Вверху снова загрохотало, кто-то пытался высадить дверь, однако мебель, наваленная импровизированной баррикадой, временно справлялась с нагрузкой. Послышался грохот разбиваемого стекла, кто-то из хулиганов в «пятнистом», не стесняясь, выбивал раму. Этого майор допустить не мог. Быстро пробравшись на верхнюю ступеньку, он приоткрыл дверь из подвала и, прицелившись, нажал на спусковой крючок. Бандит в окне застыл и вдруг, потеряв малейший интерес к жизни, повис на впившихся в грудь осколках.
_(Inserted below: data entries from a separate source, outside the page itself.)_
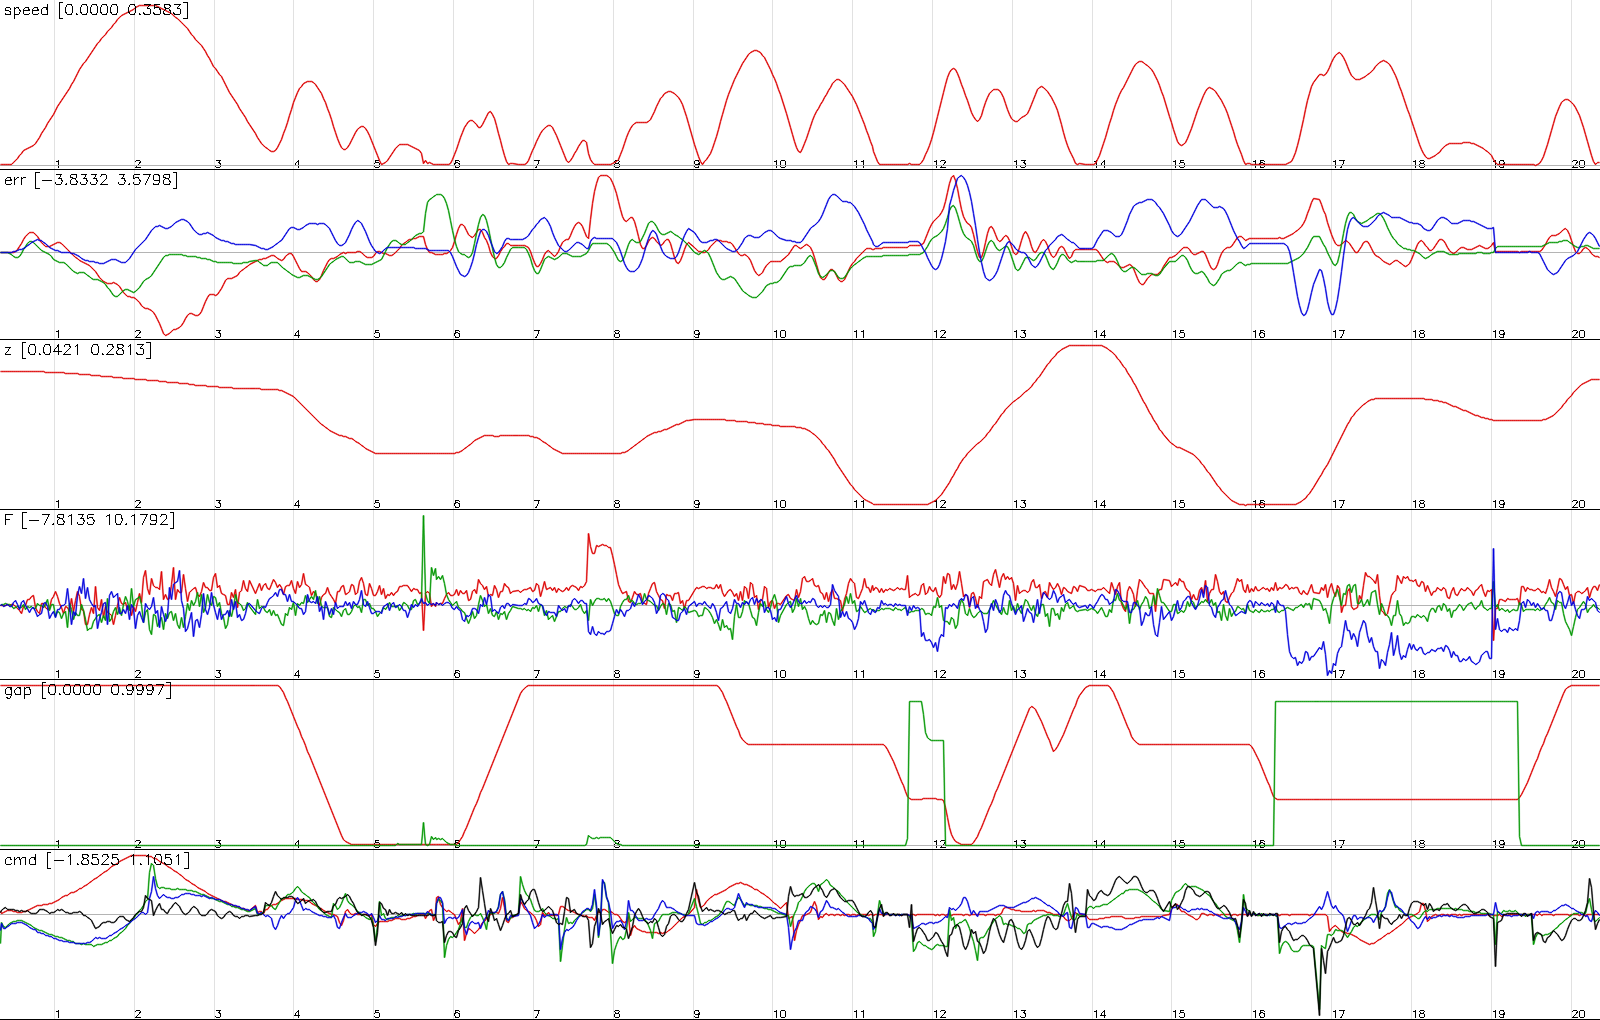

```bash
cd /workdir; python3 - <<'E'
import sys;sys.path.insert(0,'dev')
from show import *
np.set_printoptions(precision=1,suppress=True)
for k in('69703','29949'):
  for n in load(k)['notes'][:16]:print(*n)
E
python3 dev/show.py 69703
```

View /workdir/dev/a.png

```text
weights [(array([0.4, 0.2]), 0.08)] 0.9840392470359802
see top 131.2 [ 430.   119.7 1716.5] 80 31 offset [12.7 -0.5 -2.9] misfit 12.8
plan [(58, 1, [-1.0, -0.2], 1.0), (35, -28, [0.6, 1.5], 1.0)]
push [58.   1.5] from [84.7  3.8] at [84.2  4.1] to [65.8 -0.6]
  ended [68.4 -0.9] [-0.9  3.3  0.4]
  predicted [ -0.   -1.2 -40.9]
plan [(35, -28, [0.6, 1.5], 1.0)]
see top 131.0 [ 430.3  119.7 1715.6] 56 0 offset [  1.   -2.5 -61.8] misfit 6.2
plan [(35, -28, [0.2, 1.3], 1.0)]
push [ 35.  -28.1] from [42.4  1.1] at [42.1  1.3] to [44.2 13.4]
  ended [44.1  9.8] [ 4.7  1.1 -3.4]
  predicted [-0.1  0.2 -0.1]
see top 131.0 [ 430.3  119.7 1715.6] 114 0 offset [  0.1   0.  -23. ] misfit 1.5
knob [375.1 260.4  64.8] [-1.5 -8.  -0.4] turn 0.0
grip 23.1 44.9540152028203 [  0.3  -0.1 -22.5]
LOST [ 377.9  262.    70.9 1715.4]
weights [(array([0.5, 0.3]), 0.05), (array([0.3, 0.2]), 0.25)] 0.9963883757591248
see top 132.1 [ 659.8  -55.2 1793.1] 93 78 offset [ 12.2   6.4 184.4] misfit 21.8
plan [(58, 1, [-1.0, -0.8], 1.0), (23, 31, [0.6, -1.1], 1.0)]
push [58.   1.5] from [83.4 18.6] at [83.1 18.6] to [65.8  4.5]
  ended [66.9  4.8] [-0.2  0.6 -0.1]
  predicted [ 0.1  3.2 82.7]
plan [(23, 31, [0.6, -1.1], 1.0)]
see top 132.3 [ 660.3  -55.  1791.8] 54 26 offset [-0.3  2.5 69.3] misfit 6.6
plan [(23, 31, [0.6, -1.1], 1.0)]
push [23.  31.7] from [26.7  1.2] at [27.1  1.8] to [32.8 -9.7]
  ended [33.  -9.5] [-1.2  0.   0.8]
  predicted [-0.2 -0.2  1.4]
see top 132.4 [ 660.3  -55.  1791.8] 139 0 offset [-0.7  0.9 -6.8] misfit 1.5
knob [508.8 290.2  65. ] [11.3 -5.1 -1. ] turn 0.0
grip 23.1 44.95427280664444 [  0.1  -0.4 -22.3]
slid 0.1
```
Победа была временной, и стратегическое отступление, последовавшее за новой свинцовой волной, заставило Прохорова вновь укрыться в подвале.
Над головой загрохотало, послышались новые выстрелы, на этот раз в пол, но то ли между подземельем и жилыми помещениями было бетонное перекрытие, то ли снаряга у народа была никудышная, но пули в подвал не пробились. Прохоров матюгнулся, вытащил запасной магазин, пересчитал патроны, прикинул в уме, сколько боеприпаса осталось, и от тоски взвыл, понимая, что надолго его не хватит. В двери подвала появилась пара аккуратных дырок, и майору пришлось отступить еще глубже. Засев за деревянным ящиком, он положил пистолет сверху, опустился на землю и, прикидывая в уме расчетное время подхода группы, печально вздохнул.